Die Schwarz-Weißen stehen kurz vor dem finanziellen Aus, doch die Klubverantwortlichen beziehen keine Stellung (RS berichtete). Ein unzumutbarer Zustand.

Doch ein Mann besitzt Courage. Klaus Imort. Der 69-Jährige hat gerade sein Amt im Aufsichtsrat niedergelegt, weil hinter den Kulissen das blanke Chaos herrsche. Dabei ist Imort kampferprobt. Von 1983 bis 1993 führte er den STV Horst-Emscher, trainierte als B-Lizenzinhaber unter anderem Olaf Thon und Peter Neururer. 1999 kam er zum „Uhlenkrug“, war bis 2002 zweiter Vorsitzender.

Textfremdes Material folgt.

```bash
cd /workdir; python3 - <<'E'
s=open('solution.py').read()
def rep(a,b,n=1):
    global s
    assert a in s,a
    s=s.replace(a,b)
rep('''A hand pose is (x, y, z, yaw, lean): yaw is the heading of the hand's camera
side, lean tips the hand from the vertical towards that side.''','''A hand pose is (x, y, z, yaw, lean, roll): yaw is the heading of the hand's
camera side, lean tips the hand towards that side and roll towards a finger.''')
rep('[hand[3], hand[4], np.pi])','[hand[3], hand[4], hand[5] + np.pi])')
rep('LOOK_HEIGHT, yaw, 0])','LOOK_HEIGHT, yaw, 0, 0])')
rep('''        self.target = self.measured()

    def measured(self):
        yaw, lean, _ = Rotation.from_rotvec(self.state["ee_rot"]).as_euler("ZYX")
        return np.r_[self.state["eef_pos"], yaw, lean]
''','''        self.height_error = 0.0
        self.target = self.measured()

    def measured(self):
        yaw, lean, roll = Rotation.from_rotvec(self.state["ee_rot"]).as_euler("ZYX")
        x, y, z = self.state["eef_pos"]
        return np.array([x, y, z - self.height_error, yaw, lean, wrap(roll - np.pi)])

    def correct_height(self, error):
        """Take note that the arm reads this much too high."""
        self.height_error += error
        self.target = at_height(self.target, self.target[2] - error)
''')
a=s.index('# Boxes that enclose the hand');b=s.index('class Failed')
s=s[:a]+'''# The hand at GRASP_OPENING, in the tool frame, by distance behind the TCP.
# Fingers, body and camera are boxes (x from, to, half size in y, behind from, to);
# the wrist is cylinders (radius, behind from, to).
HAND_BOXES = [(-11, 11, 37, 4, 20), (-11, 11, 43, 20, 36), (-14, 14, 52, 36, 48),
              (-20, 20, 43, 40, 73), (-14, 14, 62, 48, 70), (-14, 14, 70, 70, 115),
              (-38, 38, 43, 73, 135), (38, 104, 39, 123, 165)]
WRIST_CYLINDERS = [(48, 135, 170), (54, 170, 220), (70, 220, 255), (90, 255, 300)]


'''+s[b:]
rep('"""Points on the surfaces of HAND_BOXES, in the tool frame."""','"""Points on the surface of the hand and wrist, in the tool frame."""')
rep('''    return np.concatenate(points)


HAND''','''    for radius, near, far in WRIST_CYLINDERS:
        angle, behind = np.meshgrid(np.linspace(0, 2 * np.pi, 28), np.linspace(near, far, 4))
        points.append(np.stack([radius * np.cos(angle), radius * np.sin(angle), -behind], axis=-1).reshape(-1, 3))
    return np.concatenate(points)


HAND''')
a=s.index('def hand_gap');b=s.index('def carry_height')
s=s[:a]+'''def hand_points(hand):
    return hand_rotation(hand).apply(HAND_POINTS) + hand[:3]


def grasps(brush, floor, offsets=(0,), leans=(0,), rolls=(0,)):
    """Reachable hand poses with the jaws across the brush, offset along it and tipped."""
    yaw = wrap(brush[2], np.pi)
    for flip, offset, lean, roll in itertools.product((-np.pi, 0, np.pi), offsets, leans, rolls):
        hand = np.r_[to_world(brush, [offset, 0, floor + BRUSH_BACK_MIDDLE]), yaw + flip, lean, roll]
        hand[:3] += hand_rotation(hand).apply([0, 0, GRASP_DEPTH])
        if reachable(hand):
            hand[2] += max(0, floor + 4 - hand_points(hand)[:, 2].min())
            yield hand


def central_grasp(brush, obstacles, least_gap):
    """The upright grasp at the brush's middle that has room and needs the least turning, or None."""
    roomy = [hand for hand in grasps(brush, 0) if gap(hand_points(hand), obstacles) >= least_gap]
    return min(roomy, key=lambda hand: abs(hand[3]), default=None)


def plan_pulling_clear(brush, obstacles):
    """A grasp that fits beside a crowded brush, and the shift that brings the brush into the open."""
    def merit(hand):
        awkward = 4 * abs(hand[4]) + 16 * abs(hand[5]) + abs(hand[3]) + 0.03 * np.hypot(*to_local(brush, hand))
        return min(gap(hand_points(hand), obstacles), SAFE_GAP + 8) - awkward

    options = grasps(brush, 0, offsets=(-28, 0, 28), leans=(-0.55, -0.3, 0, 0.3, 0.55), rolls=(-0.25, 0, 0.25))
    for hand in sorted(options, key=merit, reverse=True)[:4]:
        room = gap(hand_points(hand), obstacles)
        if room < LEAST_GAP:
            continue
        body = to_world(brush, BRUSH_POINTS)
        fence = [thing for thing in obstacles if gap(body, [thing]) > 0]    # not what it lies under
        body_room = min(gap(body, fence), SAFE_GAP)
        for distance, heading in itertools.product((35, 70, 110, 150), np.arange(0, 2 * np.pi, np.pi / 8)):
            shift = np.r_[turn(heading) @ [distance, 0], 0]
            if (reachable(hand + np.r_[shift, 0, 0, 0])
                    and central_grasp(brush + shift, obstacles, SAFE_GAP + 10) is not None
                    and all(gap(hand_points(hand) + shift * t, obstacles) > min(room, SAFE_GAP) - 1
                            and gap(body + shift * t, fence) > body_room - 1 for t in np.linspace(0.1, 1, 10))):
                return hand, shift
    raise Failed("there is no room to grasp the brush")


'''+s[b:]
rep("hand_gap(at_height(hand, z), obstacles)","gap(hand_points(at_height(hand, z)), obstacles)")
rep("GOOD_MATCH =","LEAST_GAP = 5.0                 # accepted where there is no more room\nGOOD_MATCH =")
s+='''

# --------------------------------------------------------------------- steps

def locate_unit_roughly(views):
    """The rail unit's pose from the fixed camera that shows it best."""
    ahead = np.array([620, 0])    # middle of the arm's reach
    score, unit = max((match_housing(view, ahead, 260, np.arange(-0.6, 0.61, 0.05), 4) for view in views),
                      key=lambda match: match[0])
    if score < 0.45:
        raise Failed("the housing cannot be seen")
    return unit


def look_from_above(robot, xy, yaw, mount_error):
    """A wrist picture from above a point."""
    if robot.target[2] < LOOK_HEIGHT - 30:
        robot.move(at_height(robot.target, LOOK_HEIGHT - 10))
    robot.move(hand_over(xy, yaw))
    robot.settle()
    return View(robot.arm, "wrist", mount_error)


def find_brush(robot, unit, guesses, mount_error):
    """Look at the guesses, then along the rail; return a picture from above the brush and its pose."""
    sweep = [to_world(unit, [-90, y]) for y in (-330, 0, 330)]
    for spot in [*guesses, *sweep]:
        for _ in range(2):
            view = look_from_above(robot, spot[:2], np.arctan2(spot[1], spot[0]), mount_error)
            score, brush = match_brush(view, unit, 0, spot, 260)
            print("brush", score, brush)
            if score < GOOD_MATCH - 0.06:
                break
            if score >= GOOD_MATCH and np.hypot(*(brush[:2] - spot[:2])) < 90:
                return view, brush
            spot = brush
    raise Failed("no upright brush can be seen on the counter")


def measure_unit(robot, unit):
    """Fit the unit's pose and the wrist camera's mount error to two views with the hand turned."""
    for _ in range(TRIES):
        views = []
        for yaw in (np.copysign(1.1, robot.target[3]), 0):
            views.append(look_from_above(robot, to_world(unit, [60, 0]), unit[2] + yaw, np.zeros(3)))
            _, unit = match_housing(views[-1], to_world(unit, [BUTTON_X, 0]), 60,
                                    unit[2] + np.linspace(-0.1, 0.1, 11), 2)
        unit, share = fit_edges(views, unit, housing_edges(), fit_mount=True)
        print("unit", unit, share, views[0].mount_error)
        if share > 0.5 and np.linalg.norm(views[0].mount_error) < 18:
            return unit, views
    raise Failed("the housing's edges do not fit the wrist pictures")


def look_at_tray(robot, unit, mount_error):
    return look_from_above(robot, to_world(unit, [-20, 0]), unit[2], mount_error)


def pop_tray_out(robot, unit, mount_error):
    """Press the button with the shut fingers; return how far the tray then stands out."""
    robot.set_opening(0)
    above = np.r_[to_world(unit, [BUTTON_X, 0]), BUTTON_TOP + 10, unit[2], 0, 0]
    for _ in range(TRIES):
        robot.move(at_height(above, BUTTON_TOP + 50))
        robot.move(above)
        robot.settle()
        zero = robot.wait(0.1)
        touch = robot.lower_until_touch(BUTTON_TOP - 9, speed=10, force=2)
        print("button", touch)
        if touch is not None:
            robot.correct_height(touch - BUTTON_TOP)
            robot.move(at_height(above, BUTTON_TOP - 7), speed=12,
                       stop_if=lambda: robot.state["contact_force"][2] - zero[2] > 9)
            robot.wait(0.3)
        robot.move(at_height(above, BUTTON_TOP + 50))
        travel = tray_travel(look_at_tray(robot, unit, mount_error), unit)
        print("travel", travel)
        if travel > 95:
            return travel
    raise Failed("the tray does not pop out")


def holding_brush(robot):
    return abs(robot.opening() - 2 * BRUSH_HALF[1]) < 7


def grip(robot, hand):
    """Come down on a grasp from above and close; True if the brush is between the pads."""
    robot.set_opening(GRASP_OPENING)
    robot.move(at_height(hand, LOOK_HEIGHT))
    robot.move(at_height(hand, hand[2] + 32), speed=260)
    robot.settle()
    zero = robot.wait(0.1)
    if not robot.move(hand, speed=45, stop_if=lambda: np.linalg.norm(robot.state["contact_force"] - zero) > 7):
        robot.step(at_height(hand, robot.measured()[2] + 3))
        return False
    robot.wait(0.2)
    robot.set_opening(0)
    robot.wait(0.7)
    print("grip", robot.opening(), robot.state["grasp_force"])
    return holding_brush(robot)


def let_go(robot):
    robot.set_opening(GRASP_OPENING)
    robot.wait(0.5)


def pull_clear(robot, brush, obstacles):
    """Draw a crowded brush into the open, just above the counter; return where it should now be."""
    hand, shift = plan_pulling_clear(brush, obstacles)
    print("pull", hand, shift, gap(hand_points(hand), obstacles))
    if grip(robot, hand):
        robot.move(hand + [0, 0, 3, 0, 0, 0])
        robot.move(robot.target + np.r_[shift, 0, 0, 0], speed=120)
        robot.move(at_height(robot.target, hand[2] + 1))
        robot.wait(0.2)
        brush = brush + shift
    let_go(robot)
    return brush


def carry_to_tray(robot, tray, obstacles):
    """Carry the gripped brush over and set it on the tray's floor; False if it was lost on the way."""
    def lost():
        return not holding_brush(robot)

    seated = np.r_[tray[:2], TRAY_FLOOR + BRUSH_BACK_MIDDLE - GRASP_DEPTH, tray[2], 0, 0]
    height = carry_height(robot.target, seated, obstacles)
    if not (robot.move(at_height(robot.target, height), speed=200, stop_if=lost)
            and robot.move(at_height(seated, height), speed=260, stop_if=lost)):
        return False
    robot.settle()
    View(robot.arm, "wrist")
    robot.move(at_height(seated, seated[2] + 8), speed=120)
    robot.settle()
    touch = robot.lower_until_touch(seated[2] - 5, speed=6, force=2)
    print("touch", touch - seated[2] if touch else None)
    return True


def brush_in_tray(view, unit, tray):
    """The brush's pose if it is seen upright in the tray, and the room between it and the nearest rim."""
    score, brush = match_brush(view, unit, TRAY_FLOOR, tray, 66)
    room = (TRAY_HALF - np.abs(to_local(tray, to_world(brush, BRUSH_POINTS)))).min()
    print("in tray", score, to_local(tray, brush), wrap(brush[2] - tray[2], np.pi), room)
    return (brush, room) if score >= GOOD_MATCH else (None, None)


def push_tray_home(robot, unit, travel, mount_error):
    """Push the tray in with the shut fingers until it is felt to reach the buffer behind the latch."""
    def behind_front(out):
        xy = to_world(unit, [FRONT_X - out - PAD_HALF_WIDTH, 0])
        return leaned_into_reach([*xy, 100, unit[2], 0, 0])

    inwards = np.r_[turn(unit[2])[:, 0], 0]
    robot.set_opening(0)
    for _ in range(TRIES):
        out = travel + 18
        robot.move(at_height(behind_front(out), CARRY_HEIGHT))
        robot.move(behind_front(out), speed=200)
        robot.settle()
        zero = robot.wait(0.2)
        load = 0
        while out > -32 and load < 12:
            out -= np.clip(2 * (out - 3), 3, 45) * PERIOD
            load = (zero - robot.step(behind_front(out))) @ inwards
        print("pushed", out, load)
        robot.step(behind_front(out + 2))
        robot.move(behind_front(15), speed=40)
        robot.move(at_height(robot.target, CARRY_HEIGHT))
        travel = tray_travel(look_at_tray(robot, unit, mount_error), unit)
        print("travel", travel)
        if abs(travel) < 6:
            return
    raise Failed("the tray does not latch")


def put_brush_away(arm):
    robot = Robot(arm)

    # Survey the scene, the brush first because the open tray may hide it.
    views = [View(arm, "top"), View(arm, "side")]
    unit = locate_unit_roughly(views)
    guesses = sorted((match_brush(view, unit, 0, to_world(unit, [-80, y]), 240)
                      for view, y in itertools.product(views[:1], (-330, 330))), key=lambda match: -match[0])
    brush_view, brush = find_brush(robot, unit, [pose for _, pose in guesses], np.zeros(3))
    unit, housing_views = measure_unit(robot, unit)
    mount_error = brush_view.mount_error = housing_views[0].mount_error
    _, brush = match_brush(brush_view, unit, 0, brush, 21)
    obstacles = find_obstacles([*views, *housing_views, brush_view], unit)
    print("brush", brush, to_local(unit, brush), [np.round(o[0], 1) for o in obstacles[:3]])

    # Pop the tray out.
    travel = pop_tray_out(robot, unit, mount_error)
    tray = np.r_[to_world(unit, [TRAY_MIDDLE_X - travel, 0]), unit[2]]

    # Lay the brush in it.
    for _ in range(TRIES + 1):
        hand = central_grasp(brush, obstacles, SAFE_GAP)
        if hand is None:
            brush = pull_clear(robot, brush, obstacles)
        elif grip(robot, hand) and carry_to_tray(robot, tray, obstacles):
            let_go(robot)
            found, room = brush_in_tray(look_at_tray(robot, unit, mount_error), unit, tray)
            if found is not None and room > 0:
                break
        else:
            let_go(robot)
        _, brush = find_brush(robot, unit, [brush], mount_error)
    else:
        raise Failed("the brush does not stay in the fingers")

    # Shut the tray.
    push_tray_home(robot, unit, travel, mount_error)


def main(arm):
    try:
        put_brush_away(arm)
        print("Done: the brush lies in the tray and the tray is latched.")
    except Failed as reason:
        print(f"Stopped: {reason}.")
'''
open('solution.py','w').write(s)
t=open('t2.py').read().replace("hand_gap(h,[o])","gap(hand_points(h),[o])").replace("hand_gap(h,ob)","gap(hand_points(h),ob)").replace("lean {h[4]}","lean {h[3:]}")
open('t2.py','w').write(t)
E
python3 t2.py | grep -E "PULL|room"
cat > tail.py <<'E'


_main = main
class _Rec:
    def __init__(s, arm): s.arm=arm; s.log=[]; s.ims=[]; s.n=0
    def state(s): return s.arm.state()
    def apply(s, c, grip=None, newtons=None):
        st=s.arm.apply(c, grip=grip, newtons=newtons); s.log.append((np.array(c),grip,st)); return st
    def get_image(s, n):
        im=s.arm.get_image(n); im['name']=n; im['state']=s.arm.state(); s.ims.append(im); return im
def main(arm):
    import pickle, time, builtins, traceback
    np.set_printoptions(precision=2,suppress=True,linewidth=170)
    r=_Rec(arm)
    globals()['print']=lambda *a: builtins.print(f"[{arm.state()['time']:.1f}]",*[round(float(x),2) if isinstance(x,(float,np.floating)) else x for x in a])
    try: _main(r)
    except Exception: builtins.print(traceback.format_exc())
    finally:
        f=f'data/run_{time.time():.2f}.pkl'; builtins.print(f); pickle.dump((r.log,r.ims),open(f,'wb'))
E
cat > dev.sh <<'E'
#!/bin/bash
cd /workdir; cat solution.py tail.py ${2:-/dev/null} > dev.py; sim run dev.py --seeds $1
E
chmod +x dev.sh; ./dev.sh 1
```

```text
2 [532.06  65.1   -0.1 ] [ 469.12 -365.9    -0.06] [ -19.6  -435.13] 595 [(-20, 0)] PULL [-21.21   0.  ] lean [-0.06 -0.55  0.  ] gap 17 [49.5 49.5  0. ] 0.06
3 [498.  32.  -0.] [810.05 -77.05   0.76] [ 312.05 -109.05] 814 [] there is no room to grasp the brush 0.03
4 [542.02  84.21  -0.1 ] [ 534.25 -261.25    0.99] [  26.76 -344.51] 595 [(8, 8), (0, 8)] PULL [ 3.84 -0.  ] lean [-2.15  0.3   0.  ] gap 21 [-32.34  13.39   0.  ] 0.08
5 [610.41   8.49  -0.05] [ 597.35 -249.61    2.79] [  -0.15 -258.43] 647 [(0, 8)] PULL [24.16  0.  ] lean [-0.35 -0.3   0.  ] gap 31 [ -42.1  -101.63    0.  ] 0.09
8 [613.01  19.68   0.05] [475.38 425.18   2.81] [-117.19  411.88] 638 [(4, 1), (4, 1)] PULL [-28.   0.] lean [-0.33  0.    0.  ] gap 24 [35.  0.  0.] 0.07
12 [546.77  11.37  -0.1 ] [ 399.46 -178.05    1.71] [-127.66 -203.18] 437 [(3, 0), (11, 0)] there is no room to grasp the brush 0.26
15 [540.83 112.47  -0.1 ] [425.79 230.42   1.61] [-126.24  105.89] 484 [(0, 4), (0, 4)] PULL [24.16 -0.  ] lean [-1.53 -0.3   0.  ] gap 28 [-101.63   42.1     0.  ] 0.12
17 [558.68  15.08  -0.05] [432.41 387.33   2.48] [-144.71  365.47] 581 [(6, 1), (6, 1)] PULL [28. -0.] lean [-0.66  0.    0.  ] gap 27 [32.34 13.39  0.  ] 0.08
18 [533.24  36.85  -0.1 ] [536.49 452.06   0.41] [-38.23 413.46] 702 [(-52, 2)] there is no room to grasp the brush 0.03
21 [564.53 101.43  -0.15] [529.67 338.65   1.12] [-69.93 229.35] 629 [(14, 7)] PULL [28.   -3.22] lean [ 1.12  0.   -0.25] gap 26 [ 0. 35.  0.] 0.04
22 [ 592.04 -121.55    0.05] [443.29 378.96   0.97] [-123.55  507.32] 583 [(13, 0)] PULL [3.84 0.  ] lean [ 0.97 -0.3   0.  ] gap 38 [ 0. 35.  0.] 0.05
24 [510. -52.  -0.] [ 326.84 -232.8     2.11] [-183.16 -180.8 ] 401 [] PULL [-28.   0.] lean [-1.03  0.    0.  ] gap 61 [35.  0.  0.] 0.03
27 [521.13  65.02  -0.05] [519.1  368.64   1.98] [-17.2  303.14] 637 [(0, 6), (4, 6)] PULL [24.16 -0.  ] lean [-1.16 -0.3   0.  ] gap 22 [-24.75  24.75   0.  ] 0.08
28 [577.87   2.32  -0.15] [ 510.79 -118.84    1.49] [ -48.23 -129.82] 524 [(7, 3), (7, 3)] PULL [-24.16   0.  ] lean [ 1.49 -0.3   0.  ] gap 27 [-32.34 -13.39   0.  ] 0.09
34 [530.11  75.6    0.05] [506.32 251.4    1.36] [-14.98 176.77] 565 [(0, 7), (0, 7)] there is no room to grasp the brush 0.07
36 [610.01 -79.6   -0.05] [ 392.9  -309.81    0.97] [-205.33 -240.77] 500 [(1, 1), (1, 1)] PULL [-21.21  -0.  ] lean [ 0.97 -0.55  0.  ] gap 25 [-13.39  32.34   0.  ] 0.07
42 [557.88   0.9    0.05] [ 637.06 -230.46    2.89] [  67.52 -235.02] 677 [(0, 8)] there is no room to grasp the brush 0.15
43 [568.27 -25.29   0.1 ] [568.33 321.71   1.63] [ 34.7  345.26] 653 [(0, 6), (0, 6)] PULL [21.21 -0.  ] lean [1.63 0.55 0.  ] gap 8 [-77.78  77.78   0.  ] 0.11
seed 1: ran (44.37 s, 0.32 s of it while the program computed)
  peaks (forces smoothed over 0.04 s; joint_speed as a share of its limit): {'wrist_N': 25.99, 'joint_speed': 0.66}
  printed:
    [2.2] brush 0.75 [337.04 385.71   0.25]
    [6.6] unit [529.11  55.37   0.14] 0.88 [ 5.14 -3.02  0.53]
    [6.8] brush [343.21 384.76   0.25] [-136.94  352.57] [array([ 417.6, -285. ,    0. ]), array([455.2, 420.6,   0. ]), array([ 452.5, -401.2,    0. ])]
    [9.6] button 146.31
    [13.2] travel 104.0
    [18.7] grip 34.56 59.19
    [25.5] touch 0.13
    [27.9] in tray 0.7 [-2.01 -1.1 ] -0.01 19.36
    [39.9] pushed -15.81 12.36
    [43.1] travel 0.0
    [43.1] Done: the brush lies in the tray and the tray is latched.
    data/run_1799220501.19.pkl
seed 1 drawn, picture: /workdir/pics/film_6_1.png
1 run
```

Nach einer dreijährigen Pause packte ihn erneut das Fieber und Imort arbeitete bis 2009 im Aufsichtsrat.

Danach stand er in den neugegründeten Arbeitskreisen mit Rat und Tat zur Verfügung, ehe er sich wieder im Aufsichtsrat engagierte, weil der Vorsitzende Georg von Wick ihm sagte, dass alles besser werde und er einen Großsponsor hätte.

Warum der A-Lizenzinhaber des Vereinsmanagerscheins trotzdem die Brocken hingeworfen, wer in seinen Augen Schuld an der Misere hat und weshalb er nicht glaubt, dass die drohende Insolvenz abgewendet werden kann, erklärt Imort pünktlich vor der Jahreshauptversammlung am Mittwoch, 19. Dezember, im RS-Interview.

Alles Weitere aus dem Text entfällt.